Hey Jan, I'm delighted that you found my writeup and schematic useful. I'm a big fan of your channel, so seeing this pop up in my feed made my day! And any time a dear old Commodore device is given new life it makes me happy.
Hey Tom, thanks so much for sharing your mouse repair with the world! It was a massive help and hopefully continues to help people bringing their good old 1351s back to life. :)
Thanks to both of you. I have a 1351 on it's way from Germany now, and I am pretty sure I will be following basically the same procedure to give my C128 and 64 a usable mouse! Perhaps I'll record mine as well, not that I think there's too much to add to the great work you both have already done.
Thanks for the mention Jan =D I can't think of a more crusty video I've done lol! The good news is my mouse continued to work ever since! Keep up the great work =D
You are very welcome Chris, I found your video very informative. Plus there's only very few videos available on the issue. Great that your mouse still works, gives me hope that mine will continue to work for some years, too, hopefully. :)
Excellent job Jan. Never expected warping as a cause of mouse failure or that changing the resistance could work around such a mechanical failure. Shout out to the gentleman whose web site clued us into the problem. I will definitely check out what he has to offer. Cheers
Thanks! It might still be a mix of transistors degrading, LEDs degrading, plastic degrading. But I think the plastic is the most reasonable explanation.
The mouse works in either port. Try loading the "better driver" from the disk, and you can select which port you use. :) For some strange reason, when I was young, I mutilated my 1351. I desoldered the cable and used it on an Amiga mouse, and made experiments on the innards so the ball cage is in pieces, and the circuit board is also in pieces. And the IR LEDs and photo transistors are gone... That will be a true resurrection the day I find the time.

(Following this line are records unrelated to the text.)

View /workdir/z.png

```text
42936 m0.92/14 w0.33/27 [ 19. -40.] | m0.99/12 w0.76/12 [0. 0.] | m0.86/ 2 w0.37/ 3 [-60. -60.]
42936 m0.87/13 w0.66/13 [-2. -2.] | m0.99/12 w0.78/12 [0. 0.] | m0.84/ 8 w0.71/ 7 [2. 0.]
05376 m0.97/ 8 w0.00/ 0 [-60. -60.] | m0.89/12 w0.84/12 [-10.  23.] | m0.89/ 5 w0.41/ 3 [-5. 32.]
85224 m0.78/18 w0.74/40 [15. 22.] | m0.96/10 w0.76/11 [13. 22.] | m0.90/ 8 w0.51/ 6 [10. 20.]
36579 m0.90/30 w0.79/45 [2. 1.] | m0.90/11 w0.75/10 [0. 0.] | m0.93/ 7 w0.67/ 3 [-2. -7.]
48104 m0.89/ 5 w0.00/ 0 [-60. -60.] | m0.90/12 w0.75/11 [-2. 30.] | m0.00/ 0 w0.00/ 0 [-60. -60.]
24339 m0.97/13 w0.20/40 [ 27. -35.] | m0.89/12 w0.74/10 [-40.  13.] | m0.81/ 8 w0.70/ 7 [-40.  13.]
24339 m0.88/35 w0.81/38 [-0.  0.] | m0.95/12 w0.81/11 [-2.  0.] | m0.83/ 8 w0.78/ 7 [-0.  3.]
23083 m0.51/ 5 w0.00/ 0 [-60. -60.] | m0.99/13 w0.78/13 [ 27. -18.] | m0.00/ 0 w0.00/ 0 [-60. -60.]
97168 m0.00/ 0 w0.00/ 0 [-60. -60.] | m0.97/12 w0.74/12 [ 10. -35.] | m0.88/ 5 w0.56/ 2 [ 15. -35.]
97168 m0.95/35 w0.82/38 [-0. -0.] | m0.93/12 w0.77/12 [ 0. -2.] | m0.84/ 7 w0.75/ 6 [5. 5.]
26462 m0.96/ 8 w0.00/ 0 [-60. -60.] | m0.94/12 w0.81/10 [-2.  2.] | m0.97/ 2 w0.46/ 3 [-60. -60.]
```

This was so much fun to watch! Your enthusiasm and happiness made this as much fun to watch for your adventure as it was for the technical aspects :-D Thank you very much for this video!
Hi Jan, fixed my 1351 mouse following your instructions here. Values for resistance I used same (easy way obviously 😂). I’m using final cartige III works like a charm. When mouse is setup in joystick mode (keep pressed right click during boot) and final cartrige can be configured as joystick to be used, it also works perfect. I played commando with it and it works (not easiest thing to do but it also works) Thank you for posting this it helped a lot to me😊
I would have loved one or these back in the day. I used to have to use GEOS with a terrible joystick. I don't know how I did my school work on it, but somehow, I did.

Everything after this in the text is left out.